La maggior parte delle persone fatica a comprendere e ad avere consapevolezza delle dimensioni di questo dramma: una donna su tre ha subìto violenza nel corso della propria vita. Una donna viene uccisa ogni tre giorni per mano del partner o di un familiare. Sono 94 le donne uccise solo dall’inizio del 2019.

Che un Paese riconosca di avere un problema così costante e tragico è condizione fondamentale per iniziare una lotta efficace e progressiva contro lo stesso. Eppure, in Italia di violenza di genere si parla ancora troppo poco e le istituzioni faticano a metterla tra le priorità assolute delle loro agende.
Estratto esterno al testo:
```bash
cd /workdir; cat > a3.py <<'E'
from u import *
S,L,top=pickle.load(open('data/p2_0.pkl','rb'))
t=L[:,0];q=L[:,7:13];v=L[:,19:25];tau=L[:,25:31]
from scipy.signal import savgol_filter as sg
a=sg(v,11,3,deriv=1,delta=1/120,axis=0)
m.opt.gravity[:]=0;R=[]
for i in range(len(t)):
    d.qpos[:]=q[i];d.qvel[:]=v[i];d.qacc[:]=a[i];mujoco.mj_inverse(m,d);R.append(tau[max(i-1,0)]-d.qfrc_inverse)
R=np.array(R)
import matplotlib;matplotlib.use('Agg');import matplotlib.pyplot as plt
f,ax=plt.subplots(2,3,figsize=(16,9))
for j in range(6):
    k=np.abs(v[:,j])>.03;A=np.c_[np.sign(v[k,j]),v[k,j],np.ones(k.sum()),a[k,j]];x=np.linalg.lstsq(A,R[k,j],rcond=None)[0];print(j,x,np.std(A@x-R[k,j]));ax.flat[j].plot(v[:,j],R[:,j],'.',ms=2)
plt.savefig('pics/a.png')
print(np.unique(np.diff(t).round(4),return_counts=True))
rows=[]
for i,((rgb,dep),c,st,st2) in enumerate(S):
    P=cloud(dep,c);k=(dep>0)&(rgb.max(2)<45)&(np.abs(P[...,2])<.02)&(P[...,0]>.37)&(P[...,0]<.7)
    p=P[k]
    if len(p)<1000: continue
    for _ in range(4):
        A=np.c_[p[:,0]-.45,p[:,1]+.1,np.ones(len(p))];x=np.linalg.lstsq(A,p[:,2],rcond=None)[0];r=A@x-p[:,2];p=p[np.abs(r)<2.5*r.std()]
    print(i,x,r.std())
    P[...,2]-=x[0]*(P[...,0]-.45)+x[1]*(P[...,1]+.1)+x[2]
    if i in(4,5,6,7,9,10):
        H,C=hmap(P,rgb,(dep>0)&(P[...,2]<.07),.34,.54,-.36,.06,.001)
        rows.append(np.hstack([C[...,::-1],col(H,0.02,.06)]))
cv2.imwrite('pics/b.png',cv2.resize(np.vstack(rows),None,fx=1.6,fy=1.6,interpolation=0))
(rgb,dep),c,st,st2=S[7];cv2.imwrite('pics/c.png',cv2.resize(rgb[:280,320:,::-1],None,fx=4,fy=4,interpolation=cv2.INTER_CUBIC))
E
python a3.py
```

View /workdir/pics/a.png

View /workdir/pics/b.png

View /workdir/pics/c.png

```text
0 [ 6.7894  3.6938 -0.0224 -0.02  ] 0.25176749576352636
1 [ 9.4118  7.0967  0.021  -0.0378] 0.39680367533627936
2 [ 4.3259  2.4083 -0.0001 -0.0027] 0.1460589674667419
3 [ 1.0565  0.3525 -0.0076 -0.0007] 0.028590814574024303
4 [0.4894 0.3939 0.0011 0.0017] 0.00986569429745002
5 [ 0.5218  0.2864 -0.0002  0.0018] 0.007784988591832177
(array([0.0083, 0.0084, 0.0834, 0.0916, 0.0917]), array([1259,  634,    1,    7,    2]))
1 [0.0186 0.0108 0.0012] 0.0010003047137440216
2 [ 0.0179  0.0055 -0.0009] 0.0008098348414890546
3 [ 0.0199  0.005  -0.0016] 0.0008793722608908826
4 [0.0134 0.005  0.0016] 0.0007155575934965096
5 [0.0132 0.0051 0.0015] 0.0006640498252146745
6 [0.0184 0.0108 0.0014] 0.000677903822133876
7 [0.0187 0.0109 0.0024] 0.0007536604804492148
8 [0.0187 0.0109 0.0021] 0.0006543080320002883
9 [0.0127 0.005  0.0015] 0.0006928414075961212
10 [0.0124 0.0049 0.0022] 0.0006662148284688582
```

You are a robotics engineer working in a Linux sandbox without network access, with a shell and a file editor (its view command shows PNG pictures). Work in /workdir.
A mio avviso, la mancanza di un dibattito serio sul tema è dovuta a due motivazioni principali: la prima è che fatichiamo ancora molto ad interiorizzare il concetto che “il privato è pubblico”, che le istituzioni e la politica devono avere la forza di andare oltre le mura domestiche. La seconda, forse ancora più problematica perché potrebbe risolvere la prima, riguarda il modo in cui i media affrontano l’argomento. Abbiamo assistito a pagine e pagine di cronaca che colpevolizzavano le vittime invece che i carnefici. Giornalisti che speculano sulle possibili cause che hanno portato le donne a “scegliersi l’uomo sbagliato”, scavando su questioni che non li riguardano e che mai avrebbero potuto giustificare la loro morte.

 

Non c’è “uomo sbagliato”, non c’è episodio della propria vita, né contesto che possa giustificare lontanamente l’omicidio di una donna. Per fortuna però sono tante le donne e gli uomini che si spendono quotidianamente per sconfiggere la piaga del femminicidio.  A loro, oggi, deve andare il nostro grazie più sentito, soprattutto perché operano spesso in condizioni economiche di grandissima difficoltà.

 

Per chi gestisce un centro antiviolenza è impossibile operare qualunque tipo di pianificazione, poiché l’arrivo dei fondi è sempre incerto. I tanti interventi sui territori per diffondere i servizi, quali il numero 1522 per le vittime di violenza, stanno contribuendo a far aumentare le richieste di aiuto ma i fondi non crescono. Non solo, nella maggior parte delle Regioni italiane ci sono ritardi fino a tre anni. Per uscire da questa situazione non si può parlare di violenza di genere solo il 25 novembre.

 

Servono interventi strutturali, fondi e un impegno concreto per sconfiggere una cultura che colpevolizza le vittime e sminuisce il problema. Il nostro Partito deve farsi promotore dell’incentivo dei fondi sia per le realtà che già operano nei territori, sia per quelli destinati alla prevenzione. Le recidive in coloro che finiscono in carcere per aver commesso un atto di violenza sono circa del 90%, ma quando vengono messi in atto programmi di recupero dei maltrattanti diminuiscono drasticamente. Combattere la violenza di genere si può, i fatti lo dimostrano, ma non possiamo lasciare che un problema di tali dimensioni venga affrontato con una prospettiva di breve periodo.

 

Vorrei concludere mandando un pensiero a tutte le donne che, anche questo 25 novembre, continueranno a vivere nel silenzio, nel dolore, nella solitudine. Il mio auspicio è che possano essere raggiunte e salvate prima che sia troppo tardi ed è responsabilità di tutte e tutti noi fare in modo che ciò avvenga.